Isabela wanted to know why Zenaida’s writing was so bad, since her mom said she had all her papers right.
“I write like this because I only got to fifth grade. But you’re going to go all the way through, kiddo, so you’ll be able to teach me plenty.”
Zenaida once told her that her father had pulled her and her sisters out after fourth grade, saying that women who knew too much ended up on the streets. That all they’d learn in school was how to write letters to their boyfriends. What she didn’t say was that when his poncho got caught in the wheel of his motorcycle, strangling him, his death had felt like a liberation. Zenaida and Nubia left Teorama to find work in Bogotá. A cousin got them jobs with decent people who paid on time and respected their days off. Marcela left home around then, supposedly for
Bucaramanga, and they hadn’t heard from her in a long time. When the rumor reached them that she’d joined the guerrilla, Nubia and Zenaida made a pact never to talk about her to anyone else. Their mother never said her name again. Now that Isabela had started asking so many questions about her family, Zenaida was tempted to tell her about Marcela. One day, she’d even thought of the sentence, I have a sister I haven’t seen in a long time who I think about always, and even though she’s playing dead, I know she’s alive. But like the vomit that kept announcing its presence and never arrived, she’d held the words back. That was around the time the whole story had almost come out. The girl had asked what a guerrillero was and she hadn’t known how to explain it.
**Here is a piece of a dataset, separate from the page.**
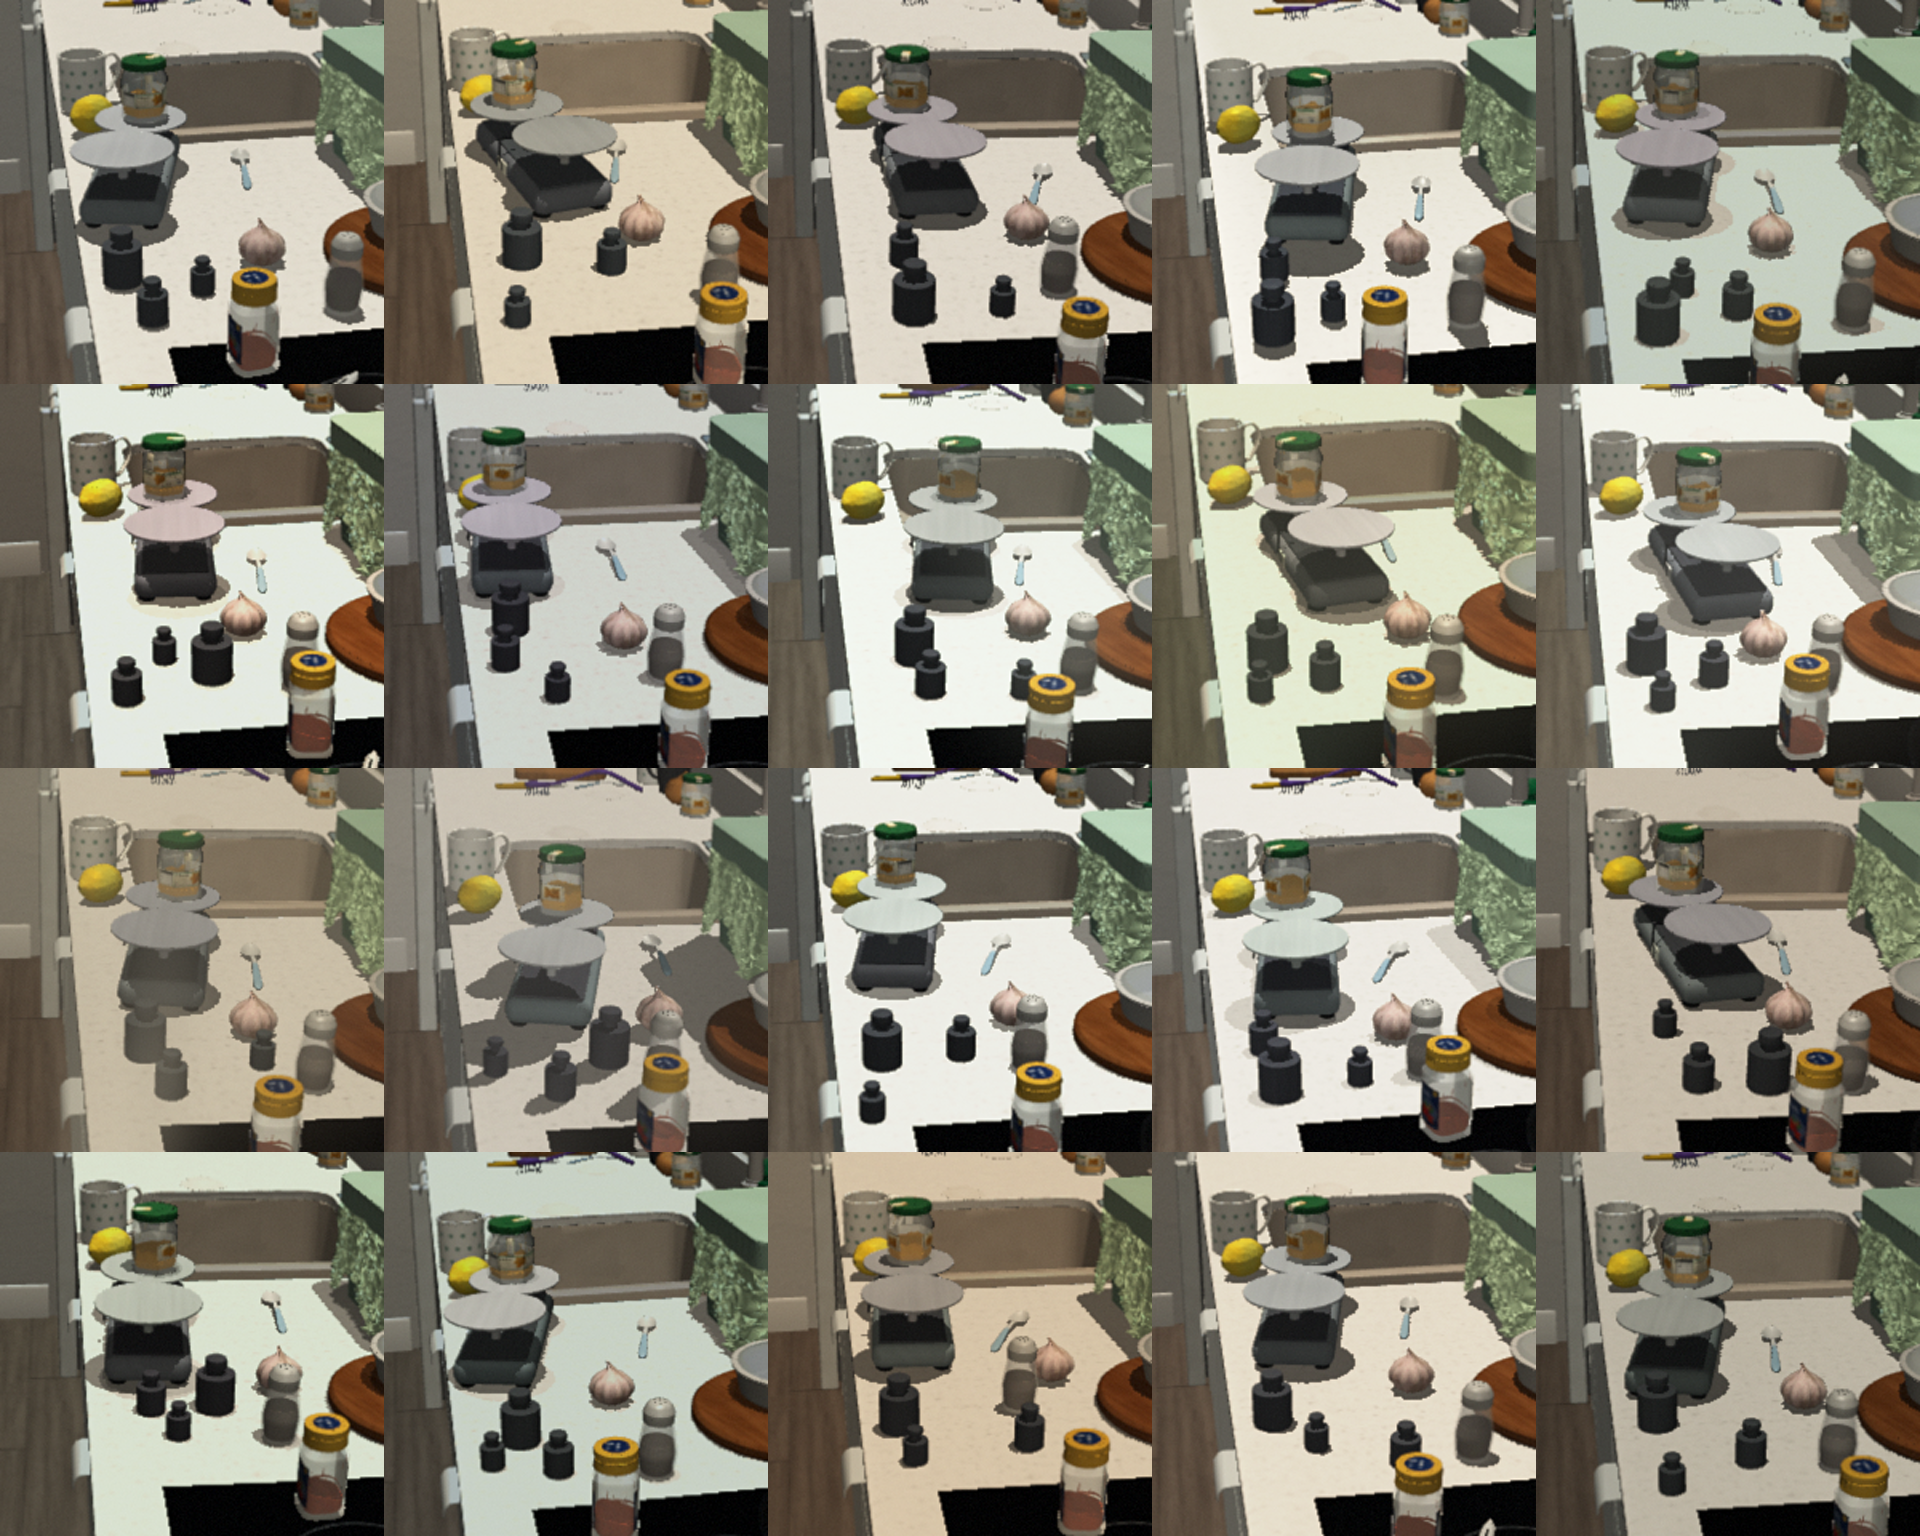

“Someone who goes into the mountains looking for work and gets caught up in things.”
Every morning, once they seized control of their respective homes and could play vallenatos full blast to rattle all the objects that surrounded but didn’t belong to them, Zenaida and Nubia spoke on the phone. Temporary owners of carpets and formal place settings, they talked about the small humiliations of their days and made plans for the weekend. Sometimes they speculated about Marcela. They’d made a ritual of imagining her brave and agile in faraway wars, surviving in huts, sleeping in a hammock somewhere in the mountains.
The occasion arises and decides what occurs.
Zenaida filled the last line on the page. The wristwatch the girl had given her for Christmas said it was four o’clock. She needed to go buy milk and eggs and get dinner started before Robby came home.
“Okay, Isa, turn off the TV and come with me quick to the store.”
Isabela was busy ignoring her mother’s double prohibition against going into the servants’ quarters and watching soap operas.
“Look, Zena, this lady’s husband died and she fell in love with his twin brother because he looked just like him.”